You are hoping to sit, quietly, on the fence until he gets his money and you can get him out of there. There is no reason, based on what you have said, that you can't still do that.

I get that you don't want to rock the boat.

First off, take a deep breath, I think you will find that visitation for an alcoholic isn't as pressing as it seems once they are off on their own. Right now it is at least a bargaining tool for him (I don't know what he's like so I'm guessing).

If he is in fact an engaged Father (as much as an alcoholic can be), then he may truly care.

Regardless, once he is free to drink at will, visitation will not seem that attractive probably (sadly).

But all of this can wait a few days correct? Until you get those financial papers signed, as soon as possible.

In the meantime, no, he shouldn't be driving your child anywhere, is there any way you can manage that?
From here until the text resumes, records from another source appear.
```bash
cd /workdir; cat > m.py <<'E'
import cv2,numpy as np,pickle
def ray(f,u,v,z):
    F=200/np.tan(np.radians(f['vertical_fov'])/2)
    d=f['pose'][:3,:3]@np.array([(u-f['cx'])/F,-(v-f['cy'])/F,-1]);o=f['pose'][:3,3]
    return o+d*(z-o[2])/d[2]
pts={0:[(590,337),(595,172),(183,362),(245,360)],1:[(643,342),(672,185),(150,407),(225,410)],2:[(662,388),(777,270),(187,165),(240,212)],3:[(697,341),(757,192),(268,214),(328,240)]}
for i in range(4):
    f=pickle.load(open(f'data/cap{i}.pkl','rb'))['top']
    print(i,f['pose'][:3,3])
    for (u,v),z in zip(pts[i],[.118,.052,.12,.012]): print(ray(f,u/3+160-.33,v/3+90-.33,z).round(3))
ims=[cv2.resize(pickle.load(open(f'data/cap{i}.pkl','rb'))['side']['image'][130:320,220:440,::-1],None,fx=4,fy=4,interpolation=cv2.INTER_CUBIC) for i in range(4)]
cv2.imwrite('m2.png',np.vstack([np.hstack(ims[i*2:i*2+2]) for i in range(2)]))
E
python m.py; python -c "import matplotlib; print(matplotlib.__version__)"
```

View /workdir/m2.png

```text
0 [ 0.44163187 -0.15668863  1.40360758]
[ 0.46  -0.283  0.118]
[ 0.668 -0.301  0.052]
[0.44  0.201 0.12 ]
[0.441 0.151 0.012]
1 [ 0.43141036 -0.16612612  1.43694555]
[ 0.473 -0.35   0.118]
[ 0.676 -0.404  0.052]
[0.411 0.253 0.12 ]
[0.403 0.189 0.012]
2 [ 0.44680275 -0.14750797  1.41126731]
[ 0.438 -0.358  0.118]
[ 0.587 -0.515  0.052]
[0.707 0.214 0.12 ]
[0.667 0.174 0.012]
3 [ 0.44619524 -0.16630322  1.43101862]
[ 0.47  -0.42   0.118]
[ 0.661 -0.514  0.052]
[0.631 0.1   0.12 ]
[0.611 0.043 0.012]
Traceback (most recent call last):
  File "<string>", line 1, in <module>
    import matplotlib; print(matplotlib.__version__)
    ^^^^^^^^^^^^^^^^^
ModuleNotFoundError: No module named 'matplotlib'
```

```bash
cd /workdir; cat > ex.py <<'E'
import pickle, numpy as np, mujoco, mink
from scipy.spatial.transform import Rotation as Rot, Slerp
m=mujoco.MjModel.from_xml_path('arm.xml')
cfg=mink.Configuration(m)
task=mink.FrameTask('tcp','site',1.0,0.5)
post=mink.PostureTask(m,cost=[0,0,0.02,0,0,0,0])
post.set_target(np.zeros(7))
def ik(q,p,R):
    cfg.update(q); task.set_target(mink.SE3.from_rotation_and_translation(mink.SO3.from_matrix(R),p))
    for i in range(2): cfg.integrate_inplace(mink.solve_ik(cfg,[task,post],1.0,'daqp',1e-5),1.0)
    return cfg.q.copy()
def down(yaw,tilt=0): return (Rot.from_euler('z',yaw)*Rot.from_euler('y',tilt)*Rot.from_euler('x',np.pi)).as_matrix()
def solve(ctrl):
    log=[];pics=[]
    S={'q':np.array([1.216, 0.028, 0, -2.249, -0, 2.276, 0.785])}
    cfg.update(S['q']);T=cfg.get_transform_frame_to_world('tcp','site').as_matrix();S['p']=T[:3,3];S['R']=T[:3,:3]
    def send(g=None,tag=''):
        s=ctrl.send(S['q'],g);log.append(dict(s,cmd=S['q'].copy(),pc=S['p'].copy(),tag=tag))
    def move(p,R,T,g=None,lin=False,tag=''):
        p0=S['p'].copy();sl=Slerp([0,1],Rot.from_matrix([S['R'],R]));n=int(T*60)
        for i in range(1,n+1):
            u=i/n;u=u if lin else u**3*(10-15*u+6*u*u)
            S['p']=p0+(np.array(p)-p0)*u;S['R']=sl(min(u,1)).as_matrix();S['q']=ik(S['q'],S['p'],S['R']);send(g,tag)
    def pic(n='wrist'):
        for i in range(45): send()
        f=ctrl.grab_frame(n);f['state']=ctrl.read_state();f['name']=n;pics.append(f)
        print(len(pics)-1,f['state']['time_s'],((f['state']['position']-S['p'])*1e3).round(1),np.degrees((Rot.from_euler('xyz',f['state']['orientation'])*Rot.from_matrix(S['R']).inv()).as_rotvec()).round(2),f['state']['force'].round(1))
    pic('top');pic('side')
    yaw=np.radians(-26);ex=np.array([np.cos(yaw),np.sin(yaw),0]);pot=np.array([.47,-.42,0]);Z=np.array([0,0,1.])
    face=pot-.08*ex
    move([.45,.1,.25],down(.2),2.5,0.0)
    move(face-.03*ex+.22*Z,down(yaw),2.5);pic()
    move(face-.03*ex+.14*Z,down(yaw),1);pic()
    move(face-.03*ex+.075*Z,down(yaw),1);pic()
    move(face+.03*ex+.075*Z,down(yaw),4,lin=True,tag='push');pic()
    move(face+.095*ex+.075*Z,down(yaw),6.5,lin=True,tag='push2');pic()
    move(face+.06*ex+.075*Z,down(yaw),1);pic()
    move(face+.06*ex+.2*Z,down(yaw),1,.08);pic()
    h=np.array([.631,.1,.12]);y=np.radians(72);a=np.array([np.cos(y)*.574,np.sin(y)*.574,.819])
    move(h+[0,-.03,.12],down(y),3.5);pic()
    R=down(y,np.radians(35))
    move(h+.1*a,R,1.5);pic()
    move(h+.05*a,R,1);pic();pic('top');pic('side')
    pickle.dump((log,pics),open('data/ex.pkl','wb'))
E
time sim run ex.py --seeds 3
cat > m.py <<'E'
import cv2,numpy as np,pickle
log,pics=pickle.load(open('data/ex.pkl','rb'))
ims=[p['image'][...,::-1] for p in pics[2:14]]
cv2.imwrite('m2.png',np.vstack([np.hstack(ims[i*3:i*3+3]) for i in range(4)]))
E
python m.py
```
He should not be with your Son unsupervised. If he is looking after him at home (is this avoidable?), I would call every hour and speak to your Son. But how do you keep him out of the car. You may well have to have a talk with your stbxAH about it, I personally can't think of any other way, can you? Short of sending your Son away for a week to relatives for a holiday or something, until the financials are done - I don't know what options you might have?

Once the financial agreement is signed and sealed, well before even, you can perhaps speak to your lawyer and get their legal opinion and help, that is really the only way to proceed. Perhaps soberlink would be a viable option.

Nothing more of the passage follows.